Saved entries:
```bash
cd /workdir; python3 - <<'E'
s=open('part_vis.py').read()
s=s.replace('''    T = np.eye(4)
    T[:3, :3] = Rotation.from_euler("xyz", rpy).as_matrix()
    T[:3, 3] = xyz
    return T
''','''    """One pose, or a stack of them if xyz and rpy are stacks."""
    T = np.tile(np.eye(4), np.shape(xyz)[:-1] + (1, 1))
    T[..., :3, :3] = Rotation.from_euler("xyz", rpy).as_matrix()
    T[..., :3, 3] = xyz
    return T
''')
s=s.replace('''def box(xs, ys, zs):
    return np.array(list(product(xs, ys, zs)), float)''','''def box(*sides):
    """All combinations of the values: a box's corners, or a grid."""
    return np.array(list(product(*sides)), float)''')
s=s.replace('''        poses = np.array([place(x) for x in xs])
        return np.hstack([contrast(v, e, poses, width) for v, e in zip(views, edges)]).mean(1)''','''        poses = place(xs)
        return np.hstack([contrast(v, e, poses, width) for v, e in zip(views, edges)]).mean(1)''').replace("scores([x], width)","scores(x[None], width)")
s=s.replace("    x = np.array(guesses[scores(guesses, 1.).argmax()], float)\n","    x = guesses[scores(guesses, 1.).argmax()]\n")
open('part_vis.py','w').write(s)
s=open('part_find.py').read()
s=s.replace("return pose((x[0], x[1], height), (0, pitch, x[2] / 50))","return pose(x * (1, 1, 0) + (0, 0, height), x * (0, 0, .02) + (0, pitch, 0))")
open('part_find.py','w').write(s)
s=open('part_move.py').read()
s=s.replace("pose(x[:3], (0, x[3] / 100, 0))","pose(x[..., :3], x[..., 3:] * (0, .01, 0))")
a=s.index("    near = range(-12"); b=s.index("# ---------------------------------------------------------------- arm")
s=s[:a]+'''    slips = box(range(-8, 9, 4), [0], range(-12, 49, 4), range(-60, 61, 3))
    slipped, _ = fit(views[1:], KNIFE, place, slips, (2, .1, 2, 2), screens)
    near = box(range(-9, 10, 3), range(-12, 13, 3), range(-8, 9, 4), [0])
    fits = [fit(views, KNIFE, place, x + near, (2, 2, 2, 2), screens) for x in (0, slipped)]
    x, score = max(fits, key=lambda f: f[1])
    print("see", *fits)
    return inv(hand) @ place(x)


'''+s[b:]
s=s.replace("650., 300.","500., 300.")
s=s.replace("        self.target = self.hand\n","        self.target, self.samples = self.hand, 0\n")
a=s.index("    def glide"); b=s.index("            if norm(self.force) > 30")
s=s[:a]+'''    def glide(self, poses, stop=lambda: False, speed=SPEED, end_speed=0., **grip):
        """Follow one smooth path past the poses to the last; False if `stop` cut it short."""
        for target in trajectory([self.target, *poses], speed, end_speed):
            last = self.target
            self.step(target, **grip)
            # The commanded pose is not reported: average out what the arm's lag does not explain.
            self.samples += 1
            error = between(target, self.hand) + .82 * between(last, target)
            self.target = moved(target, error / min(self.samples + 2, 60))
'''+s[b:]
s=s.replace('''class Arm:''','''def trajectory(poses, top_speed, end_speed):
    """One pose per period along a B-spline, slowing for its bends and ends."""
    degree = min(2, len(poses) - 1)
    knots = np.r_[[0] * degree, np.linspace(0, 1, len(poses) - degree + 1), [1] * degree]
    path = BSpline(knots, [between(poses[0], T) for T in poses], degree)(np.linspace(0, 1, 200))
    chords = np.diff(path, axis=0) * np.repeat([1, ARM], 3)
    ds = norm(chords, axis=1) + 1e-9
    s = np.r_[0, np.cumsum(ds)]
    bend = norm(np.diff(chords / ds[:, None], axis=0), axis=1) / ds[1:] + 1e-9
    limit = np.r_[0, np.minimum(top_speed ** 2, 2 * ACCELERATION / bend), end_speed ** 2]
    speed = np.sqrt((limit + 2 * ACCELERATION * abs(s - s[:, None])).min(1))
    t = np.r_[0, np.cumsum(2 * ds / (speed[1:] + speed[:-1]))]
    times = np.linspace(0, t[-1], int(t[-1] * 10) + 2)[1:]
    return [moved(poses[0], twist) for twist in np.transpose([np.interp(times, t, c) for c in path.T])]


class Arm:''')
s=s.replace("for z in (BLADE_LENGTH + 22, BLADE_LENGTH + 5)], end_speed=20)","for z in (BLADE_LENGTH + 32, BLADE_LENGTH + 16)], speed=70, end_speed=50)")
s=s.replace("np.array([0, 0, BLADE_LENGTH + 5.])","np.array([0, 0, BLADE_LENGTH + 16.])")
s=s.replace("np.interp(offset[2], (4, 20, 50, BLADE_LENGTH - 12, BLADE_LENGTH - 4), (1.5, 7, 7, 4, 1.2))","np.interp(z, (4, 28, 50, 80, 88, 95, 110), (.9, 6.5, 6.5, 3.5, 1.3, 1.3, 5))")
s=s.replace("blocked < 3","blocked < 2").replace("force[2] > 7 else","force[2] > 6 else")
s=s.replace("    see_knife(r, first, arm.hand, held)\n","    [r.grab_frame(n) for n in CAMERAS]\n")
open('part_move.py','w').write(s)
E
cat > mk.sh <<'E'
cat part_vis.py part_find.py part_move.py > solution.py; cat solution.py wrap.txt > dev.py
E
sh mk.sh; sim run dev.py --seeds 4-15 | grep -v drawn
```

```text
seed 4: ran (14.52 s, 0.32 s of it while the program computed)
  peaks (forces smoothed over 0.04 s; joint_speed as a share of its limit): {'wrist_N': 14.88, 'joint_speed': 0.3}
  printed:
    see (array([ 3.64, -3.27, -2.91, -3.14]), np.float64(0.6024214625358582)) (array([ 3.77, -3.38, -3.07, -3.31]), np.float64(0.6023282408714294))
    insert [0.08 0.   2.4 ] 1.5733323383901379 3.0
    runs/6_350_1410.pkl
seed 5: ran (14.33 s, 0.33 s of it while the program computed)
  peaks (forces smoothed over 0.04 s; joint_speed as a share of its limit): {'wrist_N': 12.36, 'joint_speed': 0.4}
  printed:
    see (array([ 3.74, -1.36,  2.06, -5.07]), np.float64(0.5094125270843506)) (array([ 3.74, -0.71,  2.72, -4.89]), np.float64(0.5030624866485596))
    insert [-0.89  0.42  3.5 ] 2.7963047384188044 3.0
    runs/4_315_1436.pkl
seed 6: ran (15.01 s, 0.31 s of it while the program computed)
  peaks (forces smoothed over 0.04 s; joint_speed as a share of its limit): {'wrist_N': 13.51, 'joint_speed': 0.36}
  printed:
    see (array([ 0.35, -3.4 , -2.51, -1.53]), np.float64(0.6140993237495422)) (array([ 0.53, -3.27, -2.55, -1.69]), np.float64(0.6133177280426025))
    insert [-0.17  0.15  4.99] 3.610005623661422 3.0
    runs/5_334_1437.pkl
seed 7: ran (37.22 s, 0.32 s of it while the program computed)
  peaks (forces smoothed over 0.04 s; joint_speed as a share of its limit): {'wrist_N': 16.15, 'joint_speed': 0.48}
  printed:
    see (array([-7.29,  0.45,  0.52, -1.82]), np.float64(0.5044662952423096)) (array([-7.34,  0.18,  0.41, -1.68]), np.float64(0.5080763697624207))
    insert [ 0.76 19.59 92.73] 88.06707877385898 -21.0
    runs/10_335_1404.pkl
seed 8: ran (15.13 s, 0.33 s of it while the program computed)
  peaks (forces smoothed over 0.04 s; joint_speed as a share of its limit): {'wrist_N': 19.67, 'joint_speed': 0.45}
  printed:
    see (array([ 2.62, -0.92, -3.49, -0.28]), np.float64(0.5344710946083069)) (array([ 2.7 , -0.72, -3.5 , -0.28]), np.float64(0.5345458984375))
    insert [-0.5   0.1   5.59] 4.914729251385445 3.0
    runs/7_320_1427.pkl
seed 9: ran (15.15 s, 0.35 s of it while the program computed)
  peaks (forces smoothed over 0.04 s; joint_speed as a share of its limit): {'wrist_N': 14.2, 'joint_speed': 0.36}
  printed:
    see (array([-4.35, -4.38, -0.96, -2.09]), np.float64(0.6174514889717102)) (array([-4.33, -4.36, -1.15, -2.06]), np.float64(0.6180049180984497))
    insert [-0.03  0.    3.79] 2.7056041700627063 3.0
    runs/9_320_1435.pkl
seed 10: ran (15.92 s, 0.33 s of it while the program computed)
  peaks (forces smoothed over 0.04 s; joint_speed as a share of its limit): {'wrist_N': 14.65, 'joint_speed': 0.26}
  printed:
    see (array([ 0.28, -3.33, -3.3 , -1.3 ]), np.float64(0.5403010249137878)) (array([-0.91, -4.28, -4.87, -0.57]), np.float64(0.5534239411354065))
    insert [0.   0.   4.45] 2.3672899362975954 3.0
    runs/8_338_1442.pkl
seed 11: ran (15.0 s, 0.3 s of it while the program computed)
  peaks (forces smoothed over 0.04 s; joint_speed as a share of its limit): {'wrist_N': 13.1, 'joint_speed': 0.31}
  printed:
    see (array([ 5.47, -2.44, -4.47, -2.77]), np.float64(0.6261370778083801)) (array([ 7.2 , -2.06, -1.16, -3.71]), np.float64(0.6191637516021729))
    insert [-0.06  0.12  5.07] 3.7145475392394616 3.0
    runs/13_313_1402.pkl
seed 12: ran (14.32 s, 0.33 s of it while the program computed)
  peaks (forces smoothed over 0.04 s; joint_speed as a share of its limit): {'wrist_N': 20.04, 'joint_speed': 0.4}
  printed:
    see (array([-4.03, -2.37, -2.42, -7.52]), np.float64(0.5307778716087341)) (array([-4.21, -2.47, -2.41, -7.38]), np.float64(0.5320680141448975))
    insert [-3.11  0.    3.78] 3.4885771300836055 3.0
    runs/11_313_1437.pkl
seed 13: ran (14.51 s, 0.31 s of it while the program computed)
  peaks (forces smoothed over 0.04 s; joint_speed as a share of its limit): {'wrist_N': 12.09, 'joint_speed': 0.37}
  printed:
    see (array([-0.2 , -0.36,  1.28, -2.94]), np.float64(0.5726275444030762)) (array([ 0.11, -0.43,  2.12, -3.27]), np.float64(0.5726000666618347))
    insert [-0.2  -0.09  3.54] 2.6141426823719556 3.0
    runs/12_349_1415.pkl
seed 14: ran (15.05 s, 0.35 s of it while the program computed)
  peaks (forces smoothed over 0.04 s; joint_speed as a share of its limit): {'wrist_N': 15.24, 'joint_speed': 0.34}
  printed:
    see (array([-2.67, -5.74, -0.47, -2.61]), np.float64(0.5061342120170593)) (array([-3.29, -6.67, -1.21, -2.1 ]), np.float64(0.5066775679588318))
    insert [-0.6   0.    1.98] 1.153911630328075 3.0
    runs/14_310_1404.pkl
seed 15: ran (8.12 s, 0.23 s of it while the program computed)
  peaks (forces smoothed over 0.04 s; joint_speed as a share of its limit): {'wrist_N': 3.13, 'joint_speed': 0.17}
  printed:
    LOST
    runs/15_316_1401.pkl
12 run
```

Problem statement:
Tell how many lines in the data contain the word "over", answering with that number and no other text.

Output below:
12